Thursday, March 29, 2012

5AM blogging - why not?

Got a lovely stretch of sleep, did a quick syringe formula feed, diaper change, and now am wired. Like every new mother, I worry when he's up all night (he's miserable, I'm not meeting his needs), and I worry when he sleeps (is he sleeping too much...?). Ah, well. This is where diaper tracking and basic instincts keep you afloat - he's peeing enough that I know he's getting what he needs, and his general demeanor tells me he's happy. I think we just had a rough go of it that first night as he adjusted to being out of the NICU.

I keep setting up the bassinet and then putting it away. The only way I can sleep is propped up on my side with my hand around him, not moving. I just can't bear to have him apart from me while I sleep yet. Just can't do it.

My Mom Guru friend came over tonight to give me some breastfeeding tips and remind me how to use my Moby and sling carriers. Tomorrow first thing I am going to call a lactation consultant to come over here and help me as I figure I have a tiny window to make this work - we tried out my second hand pump and sure enough it barely works, so that's out. I feel like I am in a race against time and am very panicky about it.

My friend and I talked about labor trauma and she made an excellent point. She asked, "what was the last thing you wanted to hear when you were a happy pregnant woman?" I said, "traumatizing birth stories." so we think this is why this issue tends to be so private - there's a lot of guilt and shame involved, and other than others who have been through it, nobody wants to hear your birth horror story because it freaks them out. I hope I haven't traumatized any pregnant women reading my blog! You have to remember I had an extraordinary set of circumstances. I think it's entirely possible to have a wonderful, empowering birth. One thing that saved me for sure was the willingness to be flexible, and to not be too married to things going a certain way. Had I expected the birth to be lovely and natural and peaceful I would have a much harder time adjusting right now. Nope, I knew it would suck, and it did. So I guess there's something to be said for low expectations!

I find myself overwhelmed when I think of how much work trying to learn to breastfeed is going to be in the weeks to come - but then I have to remind myself, "um...and what exactly are you doing in the next couple of months other than being the full time mother of a newborn?" Oh yeah, that's right. This is kind of my priority right now. Duh!

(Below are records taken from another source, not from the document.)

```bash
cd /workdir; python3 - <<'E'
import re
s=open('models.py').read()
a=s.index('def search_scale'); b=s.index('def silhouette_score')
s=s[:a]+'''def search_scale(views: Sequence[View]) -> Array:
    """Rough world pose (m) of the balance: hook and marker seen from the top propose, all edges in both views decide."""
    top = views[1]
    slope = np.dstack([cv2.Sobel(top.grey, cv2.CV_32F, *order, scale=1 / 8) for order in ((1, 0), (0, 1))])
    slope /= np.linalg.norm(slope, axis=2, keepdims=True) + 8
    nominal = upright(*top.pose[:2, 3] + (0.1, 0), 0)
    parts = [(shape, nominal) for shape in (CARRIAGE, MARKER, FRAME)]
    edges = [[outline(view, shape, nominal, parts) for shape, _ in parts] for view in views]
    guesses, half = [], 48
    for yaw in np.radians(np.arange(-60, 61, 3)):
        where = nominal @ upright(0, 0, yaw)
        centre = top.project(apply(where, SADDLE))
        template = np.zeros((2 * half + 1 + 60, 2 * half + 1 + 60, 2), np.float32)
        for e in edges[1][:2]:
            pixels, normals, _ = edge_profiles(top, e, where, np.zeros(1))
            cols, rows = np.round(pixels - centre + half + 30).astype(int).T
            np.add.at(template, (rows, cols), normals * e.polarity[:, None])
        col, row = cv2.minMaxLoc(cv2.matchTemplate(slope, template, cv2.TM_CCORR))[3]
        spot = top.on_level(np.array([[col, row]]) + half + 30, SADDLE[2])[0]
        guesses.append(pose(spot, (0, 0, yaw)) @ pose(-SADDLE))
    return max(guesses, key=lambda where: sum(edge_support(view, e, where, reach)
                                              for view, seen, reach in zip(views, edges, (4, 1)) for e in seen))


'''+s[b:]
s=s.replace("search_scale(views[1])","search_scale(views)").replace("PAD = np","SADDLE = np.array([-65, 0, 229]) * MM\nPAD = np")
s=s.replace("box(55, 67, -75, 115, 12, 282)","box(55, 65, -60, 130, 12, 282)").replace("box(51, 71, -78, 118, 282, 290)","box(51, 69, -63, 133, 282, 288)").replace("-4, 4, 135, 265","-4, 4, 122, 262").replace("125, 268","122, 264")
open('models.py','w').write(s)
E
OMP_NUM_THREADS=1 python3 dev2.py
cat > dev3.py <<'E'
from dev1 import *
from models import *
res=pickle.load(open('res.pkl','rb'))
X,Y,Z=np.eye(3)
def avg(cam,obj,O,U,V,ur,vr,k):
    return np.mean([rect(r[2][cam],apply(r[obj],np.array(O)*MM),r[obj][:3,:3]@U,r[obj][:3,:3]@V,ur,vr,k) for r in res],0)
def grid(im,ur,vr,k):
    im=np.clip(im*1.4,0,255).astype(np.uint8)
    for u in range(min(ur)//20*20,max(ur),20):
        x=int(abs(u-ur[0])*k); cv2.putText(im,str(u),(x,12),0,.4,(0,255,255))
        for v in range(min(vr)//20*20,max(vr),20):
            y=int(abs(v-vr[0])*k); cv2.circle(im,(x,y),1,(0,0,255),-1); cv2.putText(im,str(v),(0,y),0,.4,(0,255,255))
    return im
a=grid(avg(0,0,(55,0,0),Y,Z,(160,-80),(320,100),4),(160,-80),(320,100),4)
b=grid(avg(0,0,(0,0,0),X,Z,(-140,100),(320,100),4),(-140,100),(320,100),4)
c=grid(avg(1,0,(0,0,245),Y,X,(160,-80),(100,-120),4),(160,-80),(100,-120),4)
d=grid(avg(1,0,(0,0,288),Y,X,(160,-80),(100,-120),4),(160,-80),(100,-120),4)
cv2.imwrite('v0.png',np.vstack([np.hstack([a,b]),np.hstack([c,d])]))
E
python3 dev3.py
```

I have started to reach out to friends for visits. I need the company desperately. The crazy sad post-partum thoughts are always at the door; so far I've been very successful at just shutting them out. I know too well what happens when you indulge in depressive, non-productive thoughts; it's a real short trip down that rabbit hole, let me tell you. So much like during pregnancy my mantra is "this is a happy time and we're only thinking happy thoughts."

Well, the babe is blissfully asleep, so I think I'll join him. With my hand at his side to make sure he's still breathing, of course.

1 comment:

  1. You are so right about not being able to sleep without RT close to you...I remember being so desperately tired & yet just couldn't sleep because I was terrified & wouldn't wake up if Elena started fussing/crying/choking/etc.

    I know you'll probably want to punch me for saying this but please try not to stress too much about BFing...try to apply your same attitude to it that you did to giving birth. If it works great, if RT is formula fed, great...there's no wrong thing here, despite what the PTB try to guilt you with. Hopefully the LC will be able to help.

    Take care & keep doing what you're doing 'cause it sounds like you're an awesome Mama!!